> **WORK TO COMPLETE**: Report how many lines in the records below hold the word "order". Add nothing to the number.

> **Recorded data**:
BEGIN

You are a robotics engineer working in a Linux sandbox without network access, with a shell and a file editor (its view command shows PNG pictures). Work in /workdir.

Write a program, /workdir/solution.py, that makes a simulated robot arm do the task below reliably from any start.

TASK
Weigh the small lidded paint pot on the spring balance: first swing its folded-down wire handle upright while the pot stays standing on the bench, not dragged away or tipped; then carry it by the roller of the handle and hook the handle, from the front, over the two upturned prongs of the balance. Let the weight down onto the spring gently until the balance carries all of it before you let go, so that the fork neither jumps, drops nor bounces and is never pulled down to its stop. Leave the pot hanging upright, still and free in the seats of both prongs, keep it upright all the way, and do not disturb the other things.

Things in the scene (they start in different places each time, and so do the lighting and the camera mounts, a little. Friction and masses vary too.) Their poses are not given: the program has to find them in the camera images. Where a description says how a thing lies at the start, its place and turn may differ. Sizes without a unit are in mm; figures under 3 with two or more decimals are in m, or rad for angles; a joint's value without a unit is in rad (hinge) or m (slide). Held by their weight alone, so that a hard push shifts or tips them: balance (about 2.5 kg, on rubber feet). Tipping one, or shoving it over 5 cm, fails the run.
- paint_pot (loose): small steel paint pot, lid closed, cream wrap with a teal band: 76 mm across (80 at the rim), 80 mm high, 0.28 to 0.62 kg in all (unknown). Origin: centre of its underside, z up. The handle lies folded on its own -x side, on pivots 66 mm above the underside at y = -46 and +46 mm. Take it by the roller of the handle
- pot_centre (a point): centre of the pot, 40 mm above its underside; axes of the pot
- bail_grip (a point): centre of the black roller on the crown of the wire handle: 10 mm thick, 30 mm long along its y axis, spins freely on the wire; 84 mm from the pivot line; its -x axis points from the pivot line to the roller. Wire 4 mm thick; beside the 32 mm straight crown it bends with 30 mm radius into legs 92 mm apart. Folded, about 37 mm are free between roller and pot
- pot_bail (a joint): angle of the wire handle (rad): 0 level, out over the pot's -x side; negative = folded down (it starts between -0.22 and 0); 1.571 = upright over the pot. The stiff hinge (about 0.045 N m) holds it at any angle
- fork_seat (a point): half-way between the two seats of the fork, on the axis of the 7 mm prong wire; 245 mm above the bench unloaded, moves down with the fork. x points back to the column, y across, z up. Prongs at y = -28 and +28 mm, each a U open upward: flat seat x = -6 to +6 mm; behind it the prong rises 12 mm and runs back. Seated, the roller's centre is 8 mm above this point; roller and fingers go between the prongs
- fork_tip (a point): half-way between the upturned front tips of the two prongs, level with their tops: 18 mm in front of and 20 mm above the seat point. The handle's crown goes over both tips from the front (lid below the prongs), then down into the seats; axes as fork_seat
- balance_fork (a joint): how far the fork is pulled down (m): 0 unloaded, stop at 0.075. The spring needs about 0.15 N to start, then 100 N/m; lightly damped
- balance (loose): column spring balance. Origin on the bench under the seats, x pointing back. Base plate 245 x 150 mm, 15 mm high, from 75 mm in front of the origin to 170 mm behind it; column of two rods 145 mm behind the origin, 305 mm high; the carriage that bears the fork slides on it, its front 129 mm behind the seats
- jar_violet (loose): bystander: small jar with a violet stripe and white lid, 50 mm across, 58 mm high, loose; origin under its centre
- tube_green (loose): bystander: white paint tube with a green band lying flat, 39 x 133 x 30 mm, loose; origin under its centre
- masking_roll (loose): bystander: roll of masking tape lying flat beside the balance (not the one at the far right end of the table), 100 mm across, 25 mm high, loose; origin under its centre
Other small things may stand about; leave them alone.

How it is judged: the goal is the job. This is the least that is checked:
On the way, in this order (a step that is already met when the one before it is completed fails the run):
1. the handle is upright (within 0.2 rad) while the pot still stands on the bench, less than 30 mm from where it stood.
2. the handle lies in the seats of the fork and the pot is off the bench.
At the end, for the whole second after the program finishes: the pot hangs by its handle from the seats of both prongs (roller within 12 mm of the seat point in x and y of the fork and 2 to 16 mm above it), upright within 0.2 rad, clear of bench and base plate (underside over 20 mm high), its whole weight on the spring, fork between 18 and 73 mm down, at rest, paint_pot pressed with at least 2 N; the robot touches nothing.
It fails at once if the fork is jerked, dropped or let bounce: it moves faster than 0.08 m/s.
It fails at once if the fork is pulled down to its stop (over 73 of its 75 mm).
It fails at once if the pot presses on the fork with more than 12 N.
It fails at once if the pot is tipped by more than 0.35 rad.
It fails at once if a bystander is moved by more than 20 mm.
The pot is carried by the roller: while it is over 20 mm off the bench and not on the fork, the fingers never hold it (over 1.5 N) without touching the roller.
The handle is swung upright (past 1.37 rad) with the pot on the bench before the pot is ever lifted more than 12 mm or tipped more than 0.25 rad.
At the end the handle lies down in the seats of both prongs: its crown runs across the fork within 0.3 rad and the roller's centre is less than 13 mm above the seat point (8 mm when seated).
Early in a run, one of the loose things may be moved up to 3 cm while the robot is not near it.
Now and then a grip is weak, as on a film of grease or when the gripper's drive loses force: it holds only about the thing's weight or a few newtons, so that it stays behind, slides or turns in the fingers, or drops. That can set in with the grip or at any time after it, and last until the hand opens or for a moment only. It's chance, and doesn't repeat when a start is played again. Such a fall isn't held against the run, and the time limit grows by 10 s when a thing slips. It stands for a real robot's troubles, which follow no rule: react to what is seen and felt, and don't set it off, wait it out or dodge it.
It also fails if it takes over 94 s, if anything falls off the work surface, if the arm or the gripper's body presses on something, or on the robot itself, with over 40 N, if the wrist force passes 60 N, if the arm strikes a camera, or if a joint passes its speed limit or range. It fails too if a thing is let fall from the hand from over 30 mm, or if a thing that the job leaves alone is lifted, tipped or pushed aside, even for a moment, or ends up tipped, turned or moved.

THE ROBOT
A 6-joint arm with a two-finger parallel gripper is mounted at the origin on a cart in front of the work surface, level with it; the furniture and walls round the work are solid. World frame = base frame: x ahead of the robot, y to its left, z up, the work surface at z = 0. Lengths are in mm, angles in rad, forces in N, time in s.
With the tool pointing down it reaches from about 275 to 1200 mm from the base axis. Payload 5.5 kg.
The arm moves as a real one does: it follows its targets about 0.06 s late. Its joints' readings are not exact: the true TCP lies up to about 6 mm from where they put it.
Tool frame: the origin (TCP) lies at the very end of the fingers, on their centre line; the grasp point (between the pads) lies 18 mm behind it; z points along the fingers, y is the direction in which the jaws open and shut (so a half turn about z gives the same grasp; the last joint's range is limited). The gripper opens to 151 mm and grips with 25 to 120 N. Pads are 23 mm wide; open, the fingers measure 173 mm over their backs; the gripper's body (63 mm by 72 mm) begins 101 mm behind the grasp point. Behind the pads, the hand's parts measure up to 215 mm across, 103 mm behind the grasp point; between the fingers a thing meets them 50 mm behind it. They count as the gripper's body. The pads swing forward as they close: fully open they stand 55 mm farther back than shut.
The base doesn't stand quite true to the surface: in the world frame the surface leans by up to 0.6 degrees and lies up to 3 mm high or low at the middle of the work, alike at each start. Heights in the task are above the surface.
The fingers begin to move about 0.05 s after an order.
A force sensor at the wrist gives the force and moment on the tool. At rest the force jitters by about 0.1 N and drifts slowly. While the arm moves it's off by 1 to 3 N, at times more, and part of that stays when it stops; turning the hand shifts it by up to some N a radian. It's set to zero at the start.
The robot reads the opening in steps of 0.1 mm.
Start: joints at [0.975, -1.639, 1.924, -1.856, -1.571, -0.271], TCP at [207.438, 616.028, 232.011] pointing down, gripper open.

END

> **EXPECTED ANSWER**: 2